Queensland is a large state in Northeastern Australia covering an area of 1,852,642 km2, with a total population of 5.2 million people in 2021 [13]. Injured patients often must travel large distances to specialist trauma care, and for rehabilitation and follow-up with pain management services.

Data Sources and Linkage

This study will link and analyze data extracted from three Queensland data collections, which are as follows: (1) admitted patient data from the Queensland Hospital Admitted Patients Data Collection (QHAPDC), (2) community opioid prescription and dispensing data from the Queensland Monitoring of Drugs of Dependence System (MODDS), and (3) Queensland Deaths data, from the Registry of Births, Deaths, and Marriages (BDM). At the date of the data request, the most recent data available for linkage were up to and including December 31, 2017.

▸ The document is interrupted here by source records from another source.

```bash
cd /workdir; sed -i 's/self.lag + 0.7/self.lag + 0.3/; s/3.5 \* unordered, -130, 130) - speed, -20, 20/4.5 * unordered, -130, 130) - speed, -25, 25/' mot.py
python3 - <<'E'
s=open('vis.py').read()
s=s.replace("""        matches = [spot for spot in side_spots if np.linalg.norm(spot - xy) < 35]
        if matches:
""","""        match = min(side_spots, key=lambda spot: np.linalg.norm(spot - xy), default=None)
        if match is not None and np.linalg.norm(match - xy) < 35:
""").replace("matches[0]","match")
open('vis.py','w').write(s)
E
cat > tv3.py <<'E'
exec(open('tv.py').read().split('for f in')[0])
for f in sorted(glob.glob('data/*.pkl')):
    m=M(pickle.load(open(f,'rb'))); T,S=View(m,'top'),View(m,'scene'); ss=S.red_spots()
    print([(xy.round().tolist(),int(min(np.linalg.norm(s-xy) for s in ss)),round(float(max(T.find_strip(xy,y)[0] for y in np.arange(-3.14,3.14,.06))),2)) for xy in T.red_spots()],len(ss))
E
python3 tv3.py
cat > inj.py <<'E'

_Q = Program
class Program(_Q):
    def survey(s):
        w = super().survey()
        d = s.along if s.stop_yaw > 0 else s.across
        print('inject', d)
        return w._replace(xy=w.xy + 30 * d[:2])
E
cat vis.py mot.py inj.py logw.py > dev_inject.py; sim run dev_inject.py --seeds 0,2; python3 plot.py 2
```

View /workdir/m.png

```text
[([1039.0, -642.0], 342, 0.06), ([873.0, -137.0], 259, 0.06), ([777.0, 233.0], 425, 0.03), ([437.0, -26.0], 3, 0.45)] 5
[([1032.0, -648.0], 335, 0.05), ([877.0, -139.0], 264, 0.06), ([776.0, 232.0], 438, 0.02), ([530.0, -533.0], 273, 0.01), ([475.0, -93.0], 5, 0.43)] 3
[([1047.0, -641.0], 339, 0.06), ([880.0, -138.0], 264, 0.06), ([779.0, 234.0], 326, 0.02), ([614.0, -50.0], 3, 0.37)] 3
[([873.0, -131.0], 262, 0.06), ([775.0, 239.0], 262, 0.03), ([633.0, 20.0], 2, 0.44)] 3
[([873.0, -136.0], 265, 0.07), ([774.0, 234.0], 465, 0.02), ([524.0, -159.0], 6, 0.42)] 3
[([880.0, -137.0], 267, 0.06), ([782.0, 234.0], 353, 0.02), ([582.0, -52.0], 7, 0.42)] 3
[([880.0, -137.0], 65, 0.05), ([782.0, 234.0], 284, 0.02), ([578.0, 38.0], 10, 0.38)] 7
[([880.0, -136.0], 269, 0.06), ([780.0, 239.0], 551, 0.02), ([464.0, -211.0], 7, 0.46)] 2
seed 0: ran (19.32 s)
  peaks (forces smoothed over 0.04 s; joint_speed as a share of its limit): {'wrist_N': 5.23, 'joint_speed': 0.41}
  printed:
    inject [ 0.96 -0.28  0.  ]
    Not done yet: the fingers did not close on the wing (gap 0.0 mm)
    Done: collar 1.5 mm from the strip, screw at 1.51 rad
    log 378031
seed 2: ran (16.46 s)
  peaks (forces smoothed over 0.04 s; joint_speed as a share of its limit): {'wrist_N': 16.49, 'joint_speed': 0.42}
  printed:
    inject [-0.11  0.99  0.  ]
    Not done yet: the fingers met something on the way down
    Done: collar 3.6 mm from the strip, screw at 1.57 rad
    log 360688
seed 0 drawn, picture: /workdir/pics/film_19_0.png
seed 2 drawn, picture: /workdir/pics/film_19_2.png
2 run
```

Linkage will be undertaken by the Statistical Services Branch within Queensland Health, which enables linkage services to be conducted in a secure environment, ensuring compliance with strict security, privacy, and confidentiality requirements [14]. Using their Master Linkage File, individuals are matched across multiple health-related data collections and registries in Queensland using probabilistic and deterministic techniques followed by clerical review to manually inspect uncertain matches in probabilistic linkage [14]. Each person is then assigned a unique patient ID, which is appended to each data set to aid in ongoing linkage.

The MODDS data collection system has never been used for any record linkage before. Statistical Services Branch will undertake the new linkage of MODDS using the abovementioned principles. Once the data linkage has been completed, the Master Linkage File will be able to use the appended unique patient IDs in the MODDS database to enable future research to be streamlined. However, a new real time online prescription monitoring system (QScript) was introduced in Queensland in 2021 and will contain the prescription monitoring data moving forward [15].

All adults hospitalized for an injury in Queensland, between January 1, 2014, and December 31, 2015, will be included in the cohort (Figure 1). The first injury-related hospital admission meeting the specified inclusion criteria described below will be identified as the “index injury admission.” Admission to hospital for any cause will be extracted for 2 years following the index injury separation (discharge) date. Opioid dispensing data for each injured person will be linked and extracted for the period 3 months prior to the index injury admission date through to 2 years following the index injury separation date. Deaths data will be linked and extracted for the 2-year follow-up period. The study covers a maximum period from October 1, 2013, to December 31, 2017.

Figure 1. Community Opioid Dispensing After Injury (CODI) study design and data sources. ICD: International Classification of Diseases; MODDS: Monitoring of Drugs Dependence System; Q-BDM: Queensland Births, Deaths, and Marriages; QHAPDC: Queensland Hospital Admitted Patient Data Collection.
View this figure

Hospital Admission Data: QHAPDC

Information collected on hospital admissions from the QHAPDC will include the hospital type (public or private) and health service area location; patient demographic details including age, sex, Aboriginal and/or Torres Strait Islander status, and area of residence. Patient admission details will include admission date, discharge date, care type, funding source, as well as International Classification of Diseases, 10th Revision, Australian Modification (ICD-10-AM) diagnosis codes, Australian Classification of Health Interventions procedural codes, length of stay in an intensive care unit, and separation destination.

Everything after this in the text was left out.